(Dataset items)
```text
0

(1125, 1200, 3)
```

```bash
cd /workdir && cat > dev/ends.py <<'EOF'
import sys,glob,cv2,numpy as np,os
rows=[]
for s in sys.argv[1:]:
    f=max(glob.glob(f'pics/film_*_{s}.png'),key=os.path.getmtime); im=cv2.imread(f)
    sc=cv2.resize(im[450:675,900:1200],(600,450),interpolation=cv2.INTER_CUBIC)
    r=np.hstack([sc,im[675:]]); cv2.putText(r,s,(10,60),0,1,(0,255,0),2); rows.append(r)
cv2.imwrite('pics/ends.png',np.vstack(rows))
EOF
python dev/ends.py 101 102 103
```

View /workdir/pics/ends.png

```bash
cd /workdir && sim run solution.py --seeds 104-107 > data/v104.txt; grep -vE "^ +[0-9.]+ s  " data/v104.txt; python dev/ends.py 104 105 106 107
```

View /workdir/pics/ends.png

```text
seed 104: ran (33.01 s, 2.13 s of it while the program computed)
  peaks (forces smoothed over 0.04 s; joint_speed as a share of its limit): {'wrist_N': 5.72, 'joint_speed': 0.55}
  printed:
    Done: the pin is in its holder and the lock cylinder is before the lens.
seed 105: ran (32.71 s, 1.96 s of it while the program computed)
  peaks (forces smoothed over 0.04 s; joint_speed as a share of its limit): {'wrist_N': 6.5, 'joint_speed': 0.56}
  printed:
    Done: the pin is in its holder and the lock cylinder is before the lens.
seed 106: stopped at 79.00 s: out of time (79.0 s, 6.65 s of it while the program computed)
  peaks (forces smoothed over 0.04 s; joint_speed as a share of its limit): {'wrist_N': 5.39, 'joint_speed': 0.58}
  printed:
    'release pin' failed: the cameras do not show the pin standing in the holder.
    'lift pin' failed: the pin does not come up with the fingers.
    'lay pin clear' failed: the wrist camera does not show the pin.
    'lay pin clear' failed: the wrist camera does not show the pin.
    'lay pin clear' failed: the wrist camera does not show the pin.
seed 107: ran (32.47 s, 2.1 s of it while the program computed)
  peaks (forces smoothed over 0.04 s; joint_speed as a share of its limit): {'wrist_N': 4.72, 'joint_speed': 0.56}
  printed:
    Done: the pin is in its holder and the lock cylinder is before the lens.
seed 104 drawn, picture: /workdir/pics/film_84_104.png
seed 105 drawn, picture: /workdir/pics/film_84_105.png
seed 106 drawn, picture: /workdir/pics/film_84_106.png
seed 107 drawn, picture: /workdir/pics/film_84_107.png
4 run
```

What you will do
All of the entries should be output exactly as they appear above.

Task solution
```text
0

(1125, 1200, 3)
```

```bash
cd /workdir && cat > dev/ends.py <<'EOF'
import sys,glob,cv2,numpy as np,os
rows=[]
for s in sys.argv[1:]:
    f=max(glob.glob(f'pics/film_*_{s}.png'),key=os.path.getmtime); im=cv2.imread(f)
    sc=cv2.resize(im[450:675,900:1200],(600,450),interpolation=cv2.INTER_CUBIC)
    r=np.hstack([sc,im[675:]]); cv2.putText(r,s,(10,60),0,1,(0,255,0),2); rows.append(r)
cv2.imwrite('pics/ends.png',np.vstack(rows))
EOF
python dev/ends.py 101 102 103
```

View /workdir/pics/ends.png

```bash
cd /workdir && sim run solution.py --seeds 104-107 > data/v104.txt; grep -vE "^ +[0-9.]+ s  " data/v104.txt; python dev/ends.py 104 105 106 107
```

View /workdir/pics/ends.png

```text
seed 104: ran (33.01 s, 2.13 s of it while the program computed)
  peaks (forces smoothed over 0.04 s; joint_speed as a share of its limit): {'wrist_N': 5.72, 'joint_speed': 0.55}
  printed:
    Done: the pin is in its holder and the lock cylinder is before the lens.
seed 105: ran (32.71 s, 1.96 s of it while the program computed)
  peaks (forces smoothed over 0.04 s; joint_speed as a share of its limit): {'wrist_N': 6.5, 'joint_speed': 0.56}
  printed:
    Done: the pin is in its holder and the lock cylinder is before the lens.
seed 106: stopped at 79.00 s: out of time (79.0 s, 6.65 s of it while the program computed)
  peaks (forces smoothed over 0.04 s; joint_speed as a share of its limit): {'wrist_N': 5.39, 'joint_speed': 0.58}
  printed:
    'release pin' failed: the cameras do not show the pin standing in the holder.
    'lift pin' failed: the pin does not come up with the fingers.
    'lay pin clear' failed: the wrist camera does not show the pin.
    'lay pin clear' failed: the wrist camera does not show the pin.
    'lay pin clear' failed: the wrist camera does not show the pin.
seed 107: ran (32.47 s, 2.1 s of it while the program computed)
  peaks (forces smoothed over 0.04 s; joint_speed as a share of its limit): {'wrist_N': 4.72, 'joint_speed': 0.56}
  printed:
    Done: the pin is in its holder and the lock cylinder is before the lens.
seed 104 drawn, picture: /workdir/pics/film_84_104.png
seed 105 drawn, picture: /workdir/pics/film_84_105.png
seed 106 drawn, picture: /workdir/pics/film_84_106.png
seed 107 drawn, picture: /workdir/pics/film_84_107.png
4 run
```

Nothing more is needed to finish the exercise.